Dabei ruft gerade dieser Fakt Unverständnis über die Verhandlungstaktik der britischen Regierung hervor. Die EU hat ein klares Angebot gemacht-jetzt ist Großbritannien am Zug. 
Für den Fall, dass keine Einigung entsteht, hat das Land Vorkehrungen getroffen: mit dem Brexit-Übergangsgesetz federn wir die Auswirkungen auf unser Bundesland bestmöglich ab. Gerade für die Britinnen und Briten in Rheinland-Pfalz schaffen wir einen Rahmen, der ihre Situation nicht von Unsicherheit geprägt wird.
In meiner zweiten Rede habe ich verdeutlicht, welche Bedeutung der Opferschutz in unserem Bundesland hat. Rheinland-Pfalz ist ein sehr sicheres Land. Mit 6.200 Fällen pro 100.000 liegt unser Land erfreulicher Weise weit unter dem Bundeschnitt von 7.700 Fällen. Trotzdem schmälert dies nicht die Verantwortung, die unserer Gesellschaft gegenüber den Opfern von Straftaten hat. Dem kommen wir mit den Opferschutzbeauftragten in Rheinland-Pfalz auch gut und effektiv nach. Bislang bleiben aber Menschen, die Opfer anderer Schicksalsschläge wurden, leider auf der Strecke. Darum begrüßen wir es, dass mit Detlef Placzek ein ausgewiesener Fachmann gewonnen werden konnte, der sich um Opfer von Naturkatastrophen, Terroranschlägen und schweren Unglücken kümmern wird. 

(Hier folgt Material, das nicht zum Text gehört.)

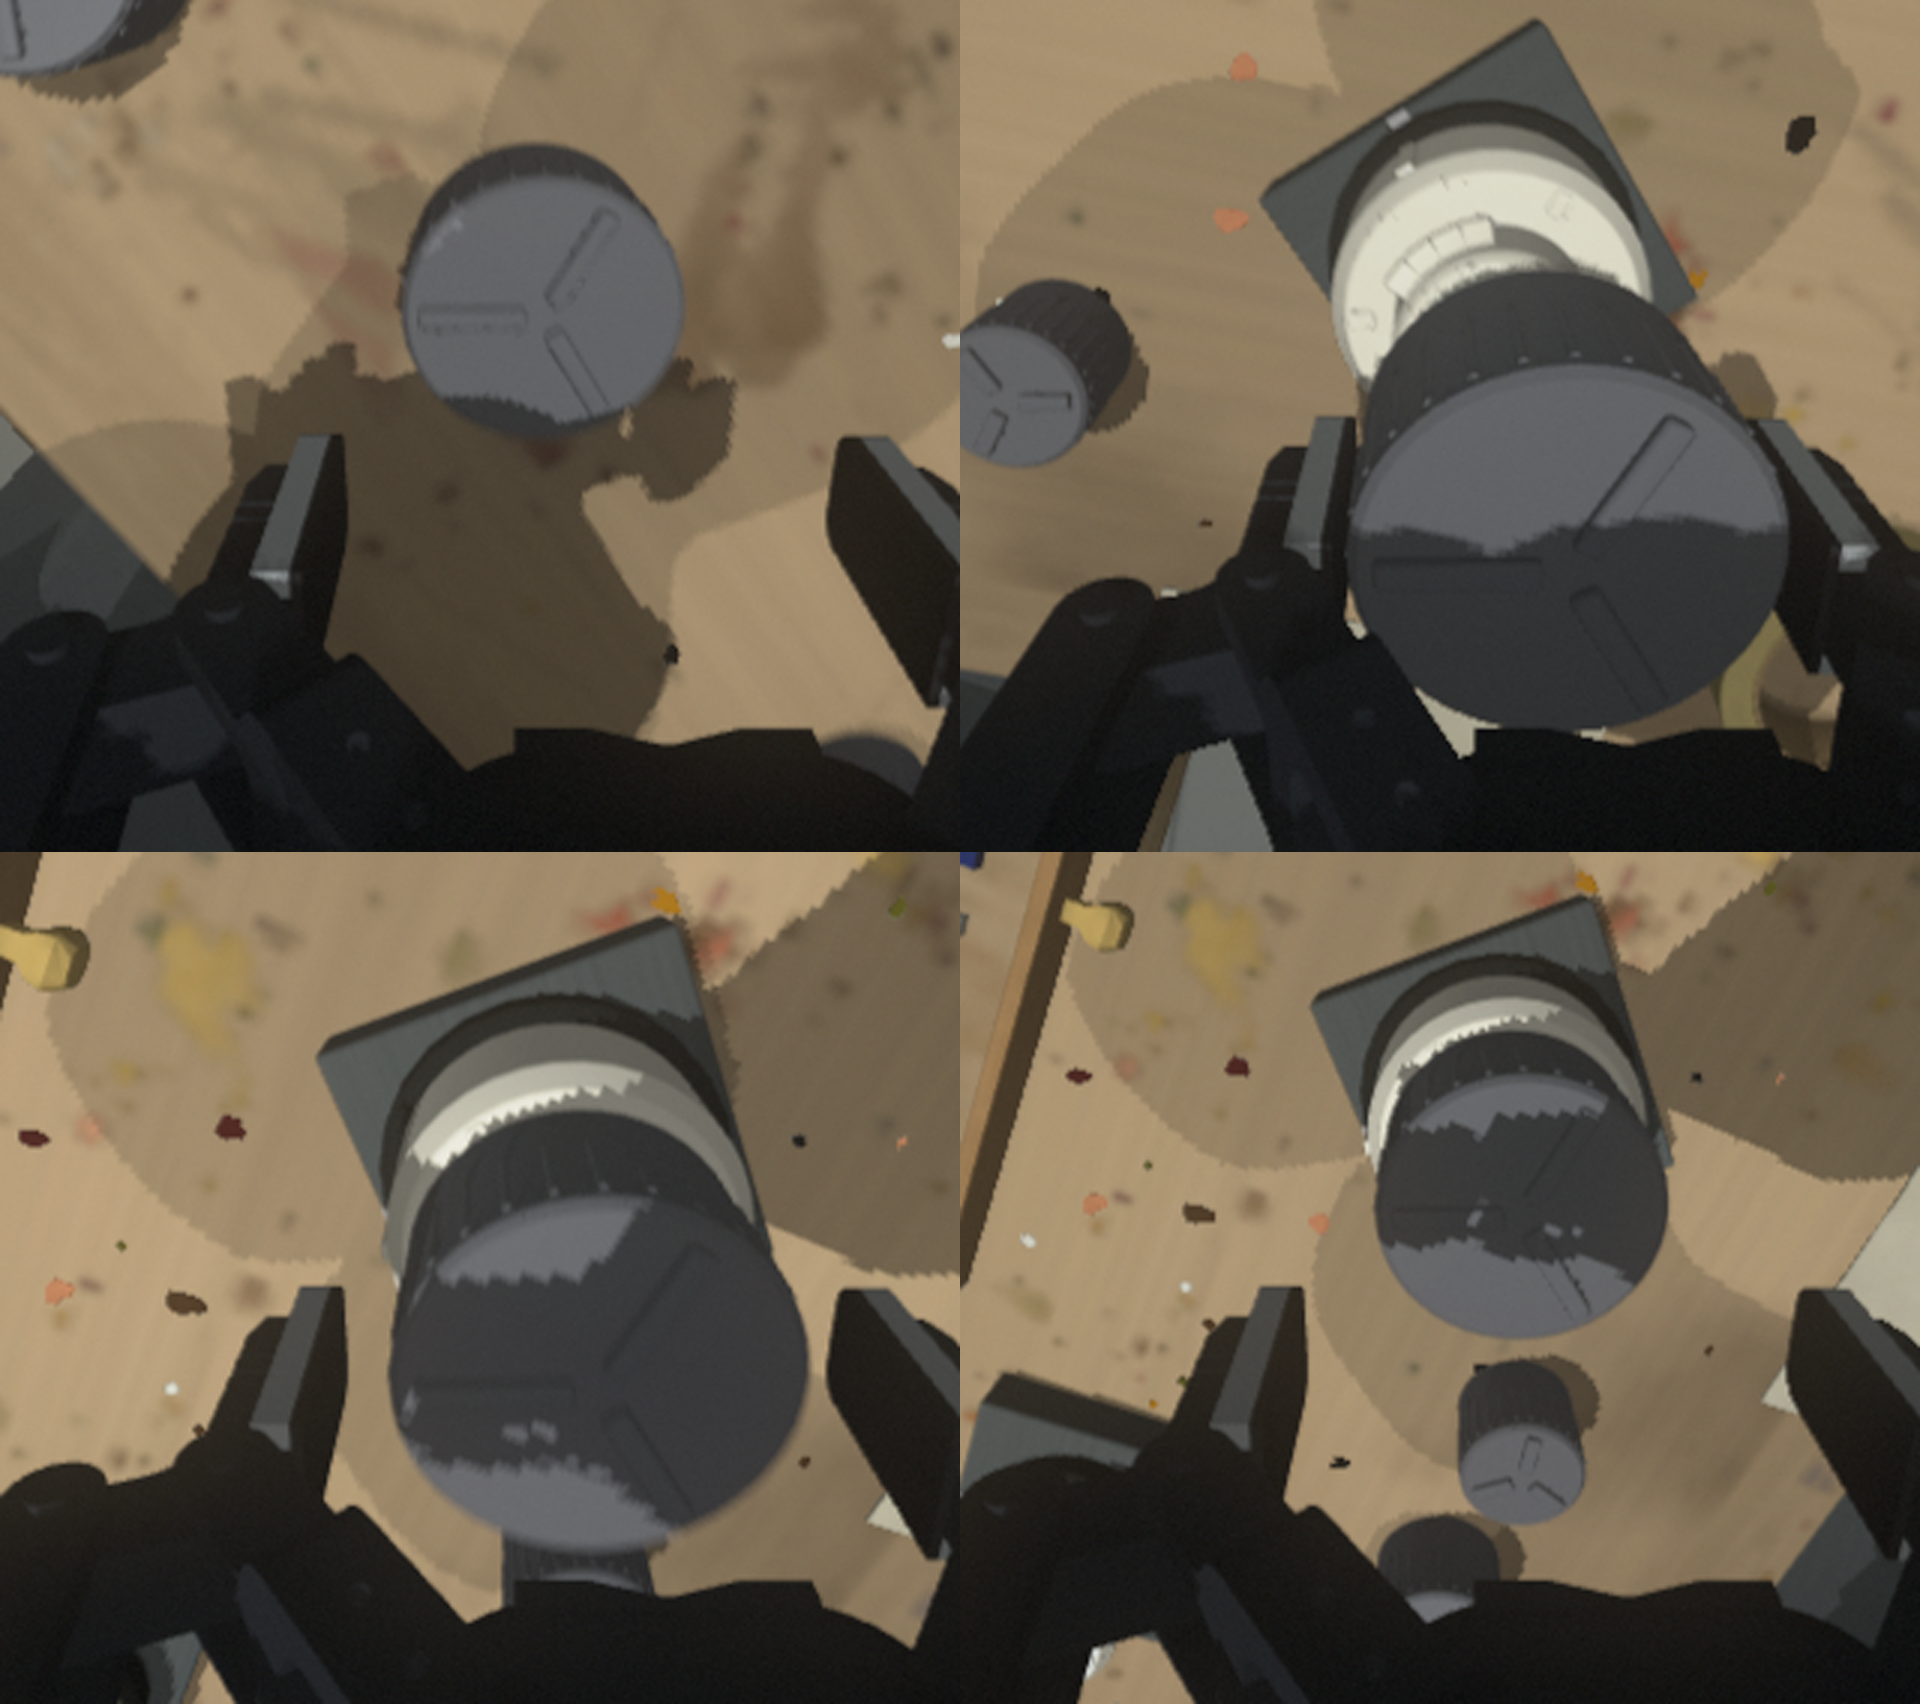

Am Rande des Plenums hatte ich die große Freude, mit einer zehnten Klasse des Gymnasiums Mühlheim-Kärlich reden zu dürfen. Ein Austausch mit jungen Menschen ist enorm wichtig in der Politik-gerade weil die Jugendlichen leider noch nicht wählen dürfen, ist es unsere Aufgabe als Abgeordnete, ihre Interessen hier im Landtag besonders in den Vordergrund zu rücken.

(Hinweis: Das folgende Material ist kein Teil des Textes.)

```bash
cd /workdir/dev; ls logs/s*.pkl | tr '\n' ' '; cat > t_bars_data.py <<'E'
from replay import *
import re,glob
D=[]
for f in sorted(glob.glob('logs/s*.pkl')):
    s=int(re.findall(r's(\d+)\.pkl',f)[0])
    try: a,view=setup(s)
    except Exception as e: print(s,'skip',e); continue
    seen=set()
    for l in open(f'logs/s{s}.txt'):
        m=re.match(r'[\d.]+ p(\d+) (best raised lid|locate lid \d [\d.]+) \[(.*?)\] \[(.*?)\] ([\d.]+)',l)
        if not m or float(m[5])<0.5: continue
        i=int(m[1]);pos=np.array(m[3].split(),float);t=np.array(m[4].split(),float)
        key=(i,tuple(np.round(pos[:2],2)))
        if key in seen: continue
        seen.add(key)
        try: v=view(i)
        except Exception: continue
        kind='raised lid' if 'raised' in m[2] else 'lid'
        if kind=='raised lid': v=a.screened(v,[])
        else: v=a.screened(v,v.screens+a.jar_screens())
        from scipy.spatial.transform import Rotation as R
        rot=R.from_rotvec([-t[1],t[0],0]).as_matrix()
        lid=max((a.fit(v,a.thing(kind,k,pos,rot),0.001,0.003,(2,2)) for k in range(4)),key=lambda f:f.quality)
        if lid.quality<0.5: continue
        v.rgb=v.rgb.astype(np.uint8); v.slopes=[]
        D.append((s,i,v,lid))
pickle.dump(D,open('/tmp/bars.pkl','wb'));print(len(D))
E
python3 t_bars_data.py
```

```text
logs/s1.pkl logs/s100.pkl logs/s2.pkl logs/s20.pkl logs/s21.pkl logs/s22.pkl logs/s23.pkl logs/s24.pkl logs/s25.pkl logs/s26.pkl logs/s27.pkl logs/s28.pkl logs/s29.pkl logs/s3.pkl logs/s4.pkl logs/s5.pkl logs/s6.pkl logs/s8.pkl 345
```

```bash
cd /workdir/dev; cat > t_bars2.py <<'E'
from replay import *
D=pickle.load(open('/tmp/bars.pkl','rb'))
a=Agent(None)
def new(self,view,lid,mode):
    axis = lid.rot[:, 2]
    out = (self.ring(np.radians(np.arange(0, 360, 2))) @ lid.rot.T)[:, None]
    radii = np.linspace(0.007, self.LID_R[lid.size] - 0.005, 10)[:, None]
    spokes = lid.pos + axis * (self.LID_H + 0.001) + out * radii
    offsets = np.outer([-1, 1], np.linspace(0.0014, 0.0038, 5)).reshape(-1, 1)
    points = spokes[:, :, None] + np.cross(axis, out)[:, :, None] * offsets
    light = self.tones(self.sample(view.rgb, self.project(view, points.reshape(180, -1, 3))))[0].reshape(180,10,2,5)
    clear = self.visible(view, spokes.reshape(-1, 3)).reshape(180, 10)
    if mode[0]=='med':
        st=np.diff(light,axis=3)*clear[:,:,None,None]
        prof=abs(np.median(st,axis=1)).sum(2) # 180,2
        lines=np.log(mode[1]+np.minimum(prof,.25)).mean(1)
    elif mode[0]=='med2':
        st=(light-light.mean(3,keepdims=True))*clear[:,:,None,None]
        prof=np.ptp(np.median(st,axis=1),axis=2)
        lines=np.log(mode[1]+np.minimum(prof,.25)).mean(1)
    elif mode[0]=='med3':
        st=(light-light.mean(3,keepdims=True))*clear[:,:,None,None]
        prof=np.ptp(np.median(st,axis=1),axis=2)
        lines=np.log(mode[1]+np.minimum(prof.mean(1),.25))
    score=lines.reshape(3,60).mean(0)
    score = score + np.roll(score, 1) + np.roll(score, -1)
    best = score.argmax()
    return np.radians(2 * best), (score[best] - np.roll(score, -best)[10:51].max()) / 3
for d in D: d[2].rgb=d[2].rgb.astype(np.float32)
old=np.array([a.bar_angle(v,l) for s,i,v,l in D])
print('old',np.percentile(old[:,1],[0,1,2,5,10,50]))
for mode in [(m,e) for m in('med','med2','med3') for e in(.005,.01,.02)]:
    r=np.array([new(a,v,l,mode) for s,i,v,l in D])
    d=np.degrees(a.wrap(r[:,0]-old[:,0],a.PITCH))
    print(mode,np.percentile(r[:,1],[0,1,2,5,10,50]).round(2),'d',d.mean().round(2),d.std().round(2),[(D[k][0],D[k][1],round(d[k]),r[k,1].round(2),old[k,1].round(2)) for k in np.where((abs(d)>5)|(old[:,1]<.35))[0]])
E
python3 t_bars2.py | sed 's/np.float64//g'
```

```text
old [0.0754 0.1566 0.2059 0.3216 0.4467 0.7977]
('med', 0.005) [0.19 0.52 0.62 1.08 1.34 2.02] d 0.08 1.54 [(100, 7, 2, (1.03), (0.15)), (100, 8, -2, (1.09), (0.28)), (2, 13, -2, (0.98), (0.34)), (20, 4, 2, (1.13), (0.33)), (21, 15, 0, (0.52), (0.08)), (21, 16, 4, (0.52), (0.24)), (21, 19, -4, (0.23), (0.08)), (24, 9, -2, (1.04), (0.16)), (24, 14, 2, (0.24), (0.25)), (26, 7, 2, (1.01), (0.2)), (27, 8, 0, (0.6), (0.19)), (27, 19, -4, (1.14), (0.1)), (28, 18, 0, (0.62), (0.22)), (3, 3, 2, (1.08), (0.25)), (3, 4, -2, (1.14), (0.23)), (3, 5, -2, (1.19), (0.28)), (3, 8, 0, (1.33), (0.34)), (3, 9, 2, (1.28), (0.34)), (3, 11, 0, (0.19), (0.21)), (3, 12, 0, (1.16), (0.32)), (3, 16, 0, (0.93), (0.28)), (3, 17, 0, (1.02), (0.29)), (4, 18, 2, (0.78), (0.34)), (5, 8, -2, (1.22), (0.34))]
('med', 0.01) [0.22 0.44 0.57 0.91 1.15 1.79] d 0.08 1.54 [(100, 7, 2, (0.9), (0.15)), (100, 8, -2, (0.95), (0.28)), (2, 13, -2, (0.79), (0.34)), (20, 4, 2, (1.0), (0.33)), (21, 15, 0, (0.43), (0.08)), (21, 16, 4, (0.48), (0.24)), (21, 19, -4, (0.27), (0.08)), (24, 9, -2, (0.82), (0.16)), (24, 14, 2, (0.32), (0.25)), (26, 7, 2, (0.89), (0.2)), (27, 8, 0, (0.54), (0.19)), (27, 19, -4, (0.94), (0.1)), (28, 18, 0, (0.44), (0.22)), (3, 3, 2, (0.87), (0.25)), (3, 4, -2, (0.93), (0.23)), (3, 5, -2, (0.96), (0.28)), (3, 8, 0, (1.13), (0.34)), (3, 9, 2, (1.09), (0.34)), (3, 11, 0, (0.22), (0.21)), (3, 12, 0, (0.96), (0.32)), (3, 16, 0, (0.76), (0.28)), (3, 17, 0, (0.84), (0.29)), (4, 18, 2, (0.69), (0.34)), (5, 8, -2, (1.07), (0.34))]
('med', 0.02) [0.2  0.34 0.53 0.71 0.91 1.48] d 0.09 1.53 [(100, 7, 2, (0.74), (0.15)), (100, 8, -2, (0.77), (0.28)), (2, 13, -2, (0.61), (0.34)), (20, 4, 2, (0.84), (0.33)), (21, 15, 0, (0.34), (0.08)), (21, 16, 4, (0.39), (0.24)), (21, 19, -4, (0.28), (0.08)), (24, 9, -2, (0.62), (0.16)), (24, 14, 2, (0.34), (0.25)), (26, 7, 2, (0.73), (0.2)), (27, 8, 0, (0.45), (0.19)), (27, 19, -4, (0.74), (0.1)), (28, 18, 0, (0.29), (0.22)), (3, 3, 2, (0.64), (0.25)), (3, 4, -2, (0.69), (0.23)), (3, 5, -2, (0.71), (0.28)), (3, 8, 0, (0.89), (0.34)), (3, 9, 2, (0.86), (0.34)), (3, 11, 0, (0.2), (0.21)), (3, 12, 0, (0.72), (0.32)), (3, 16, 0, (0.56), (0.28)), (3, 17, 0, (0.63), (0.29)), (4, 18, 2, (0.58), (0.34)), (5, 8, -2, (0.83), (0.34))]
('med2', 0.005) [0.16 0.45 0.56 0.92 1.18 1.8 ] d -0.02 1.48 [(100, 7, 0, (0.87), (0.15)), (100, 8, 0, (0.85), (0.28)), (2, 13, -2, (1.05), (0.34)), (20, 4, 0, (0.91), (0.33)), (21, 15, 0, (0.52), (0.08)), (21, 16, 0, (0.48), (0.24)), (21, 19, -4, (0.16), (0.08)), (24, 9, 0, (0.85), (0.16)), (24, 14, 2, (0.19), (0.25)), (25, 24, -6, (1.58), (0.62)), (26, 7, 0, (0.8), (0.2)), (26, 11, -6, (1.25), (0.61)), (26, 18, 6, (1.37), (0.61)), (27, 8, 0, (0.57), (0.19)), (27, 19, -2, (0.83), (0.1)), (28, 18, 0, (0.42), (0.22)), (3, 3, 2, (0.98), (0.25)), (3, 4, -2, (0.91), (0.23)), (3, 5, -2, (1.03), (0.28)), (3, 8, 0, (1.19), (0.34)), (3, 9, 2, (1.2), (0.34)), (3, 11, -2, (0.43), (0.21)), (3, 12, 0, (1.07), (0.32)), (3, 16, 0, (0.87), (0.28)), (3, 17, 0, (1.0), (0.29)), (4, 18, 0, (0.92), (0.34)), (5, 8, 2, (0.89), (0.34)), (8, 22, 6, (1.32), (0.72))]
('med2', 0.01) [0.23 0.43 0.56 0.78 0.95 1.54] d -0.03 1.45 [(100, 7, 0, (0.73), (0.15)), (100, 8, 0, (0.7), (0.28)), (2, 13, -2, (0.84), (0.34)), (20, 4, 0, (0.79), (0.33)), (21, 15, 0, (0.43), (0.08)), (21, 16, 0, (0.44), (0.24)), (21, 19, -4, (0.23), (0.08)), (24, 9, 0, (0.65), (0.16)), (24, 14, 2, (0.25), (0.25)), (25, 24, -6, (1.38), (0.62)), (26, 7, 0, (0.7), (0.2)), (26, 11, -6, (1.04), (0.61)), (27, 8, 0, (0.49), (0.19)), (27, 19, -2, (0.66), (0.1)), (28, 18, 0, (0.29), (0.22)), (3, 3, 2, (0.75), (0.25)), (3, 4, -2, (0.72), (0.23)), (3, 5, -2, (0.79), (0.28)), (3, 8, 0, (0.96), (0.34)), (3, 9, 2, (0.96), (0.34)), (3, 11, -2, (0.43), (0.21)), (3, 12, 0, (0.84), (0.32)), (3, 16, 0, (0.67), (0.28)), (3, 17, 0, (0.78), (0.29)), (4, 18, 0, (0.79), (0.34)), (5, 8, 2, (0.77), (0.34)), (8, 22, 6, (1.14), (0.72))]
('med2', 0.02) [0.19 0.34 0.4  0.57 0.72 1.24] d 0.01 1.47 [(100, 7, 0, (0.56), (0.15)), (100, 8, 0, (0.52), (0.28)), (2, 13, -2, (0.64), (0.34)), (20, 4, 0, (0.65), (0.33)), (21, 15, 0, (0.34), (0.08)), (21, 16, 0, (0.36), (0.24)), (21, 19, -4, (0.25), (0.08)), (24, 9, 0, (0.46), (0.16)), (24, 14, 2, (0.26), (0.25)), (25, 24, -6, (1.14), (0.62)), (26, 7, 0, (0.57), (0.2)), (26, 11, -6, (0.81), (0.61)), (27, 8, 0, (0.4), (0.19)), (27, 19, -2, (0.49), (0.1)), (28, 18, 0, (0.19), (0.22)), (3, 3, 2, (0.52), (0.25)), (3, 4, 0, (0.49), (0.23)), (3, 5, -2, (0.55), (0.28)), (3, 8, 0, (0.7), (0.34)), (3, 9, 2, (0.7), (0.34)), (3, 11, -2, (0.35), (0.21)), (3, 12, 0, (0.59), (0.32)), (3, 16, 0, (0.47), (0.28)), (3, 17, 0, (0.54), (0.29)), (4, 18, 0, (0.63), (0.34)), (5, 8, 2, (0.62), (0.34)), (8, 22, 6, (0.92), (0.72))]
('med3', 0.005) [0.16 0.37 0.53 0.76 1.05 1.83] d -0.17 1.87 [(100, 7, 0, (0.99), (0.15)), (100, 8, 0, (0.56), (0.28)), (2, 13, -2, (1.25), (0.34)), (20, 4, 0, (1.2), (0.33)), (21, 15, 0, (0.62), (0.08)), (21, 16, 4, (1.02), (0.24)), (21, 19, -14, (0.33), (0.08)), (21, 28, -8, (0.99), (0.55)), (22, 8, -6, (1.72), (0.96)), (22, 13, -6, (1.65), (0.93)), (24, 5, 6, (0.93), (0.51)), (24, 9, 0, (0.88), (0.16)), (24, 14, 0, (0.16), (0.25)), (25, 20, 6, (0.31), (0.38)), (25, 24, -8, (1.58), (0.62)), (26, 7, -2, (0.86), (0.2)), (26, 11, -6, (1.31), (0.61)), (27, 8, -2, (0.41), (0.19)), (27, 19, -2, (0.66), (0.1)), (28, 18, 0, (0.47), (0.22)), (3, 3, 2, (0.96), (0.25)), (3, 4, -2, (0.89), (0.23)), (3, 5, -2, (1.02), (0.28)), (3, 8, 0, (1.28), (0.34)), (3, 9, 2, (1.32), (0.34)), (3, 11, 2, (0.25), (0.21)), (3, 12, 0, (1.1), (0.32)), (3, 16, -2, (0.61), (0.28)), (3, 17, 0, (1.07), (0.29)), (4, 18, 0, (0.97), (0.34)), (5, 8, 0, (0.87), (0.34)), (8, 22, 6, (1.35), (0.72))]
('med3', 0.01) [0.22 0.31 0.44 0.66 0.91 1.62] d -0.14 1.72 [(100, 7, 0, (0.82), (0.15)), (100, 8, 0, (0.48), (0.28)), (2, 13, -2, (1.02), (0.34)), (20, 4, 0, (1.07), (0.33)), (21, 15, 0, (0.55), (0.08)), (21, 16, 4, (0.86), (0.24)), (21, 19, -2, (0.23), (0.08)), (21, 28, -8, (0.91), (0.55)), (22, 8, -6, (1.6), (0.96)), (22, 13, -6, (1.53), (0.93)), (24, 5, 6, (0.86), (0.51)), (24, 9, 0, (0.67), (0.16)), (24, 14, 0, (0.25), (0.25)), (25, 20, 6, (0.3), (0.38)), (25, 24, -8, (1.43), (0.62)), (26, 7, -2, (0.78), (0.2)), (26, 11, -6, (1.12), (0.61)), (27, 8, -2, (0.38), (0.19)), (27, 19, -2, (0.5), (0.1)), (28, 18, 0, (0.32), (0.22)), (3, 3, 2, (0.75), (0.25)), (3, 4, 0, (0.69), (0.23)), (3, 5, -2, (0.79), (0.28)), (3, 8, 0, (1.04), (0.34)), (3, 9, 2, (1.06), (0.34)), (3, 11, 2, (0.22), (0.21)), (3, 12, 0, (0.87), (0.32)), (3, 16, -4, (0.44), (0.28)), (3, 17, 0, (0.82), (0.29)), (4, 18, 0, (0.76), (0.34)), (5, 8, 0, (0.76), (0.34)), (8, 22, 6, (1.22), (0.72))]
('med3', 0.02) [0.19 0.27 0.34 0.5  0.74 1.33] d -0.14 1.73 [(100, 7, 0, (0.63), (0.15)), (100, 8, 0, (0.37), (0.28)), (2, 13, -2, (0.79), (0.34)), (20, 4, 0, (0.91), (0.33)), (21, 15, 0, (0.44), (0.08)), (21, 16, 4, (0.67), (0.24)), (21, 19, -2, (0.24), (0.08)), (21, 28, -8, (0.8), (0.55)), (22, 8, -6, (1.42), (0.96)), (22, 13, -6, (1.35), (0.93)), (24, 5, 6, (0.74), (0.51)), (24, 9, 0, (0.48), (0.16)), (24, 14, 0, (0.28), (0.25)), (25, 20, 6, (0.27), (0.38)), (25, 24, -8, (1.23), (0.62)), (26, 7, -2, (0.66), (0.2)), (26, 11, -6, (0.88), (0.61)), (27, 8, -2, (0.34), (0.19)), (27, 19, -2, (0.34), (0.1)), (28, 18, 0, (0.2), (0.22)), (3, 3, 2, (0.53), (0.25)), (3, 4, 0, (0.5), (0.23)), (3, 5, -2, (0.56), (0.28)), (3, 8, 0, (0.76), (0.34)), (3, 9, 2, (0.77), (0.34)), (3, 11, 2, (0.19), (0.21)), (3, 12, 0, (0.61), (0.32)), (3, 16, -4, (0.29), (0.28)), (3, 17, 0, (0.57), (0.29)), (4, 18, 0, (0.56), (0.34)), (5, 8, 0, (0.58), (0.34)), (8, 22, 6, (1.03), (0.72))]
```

Freitag stand ein akut wichtiges Gespräch in Koblenz an, gerade für den Westerwald. Beim Krisengespräch zur Insolvenz der ViaSalus-Kliniken traten die entscheidenden Akteure, darunter Ministerin Sabine Bätzing-Lichtenthäler, zusammen, um über die Zukunft der Gesellschaft und die Sicherstellung der Gesundheitsversorgung vor Ort in Dernbach und Zell zu sprechen. Es ist absolut unabdingbar, dass die Menschen vor Ort nicht unter der Situation leiden müssen. 

Anschließend Stand ein Gespräch mit Hans Mayer, Präsident der Rheinischen Karnevals-Korporation (RKK) an. Dabei ging es darum, was Politik tun kann, um das wichtige Kulturgut des Karnevals zu stärken und zu fördern.
Am Wochenende wurde es wieder kommunalpolitisch. Auf der Kreisvorsitzendenkonferenz wurden Details zur Kommunalwahl besprochen, um so die Koordination unter den Kreisverbänden zu stärken.
Den gelungenen und unterhaltsamen Wochenabschluss bildete die Kappensitzung der GK Heiterkeit in Montabaur.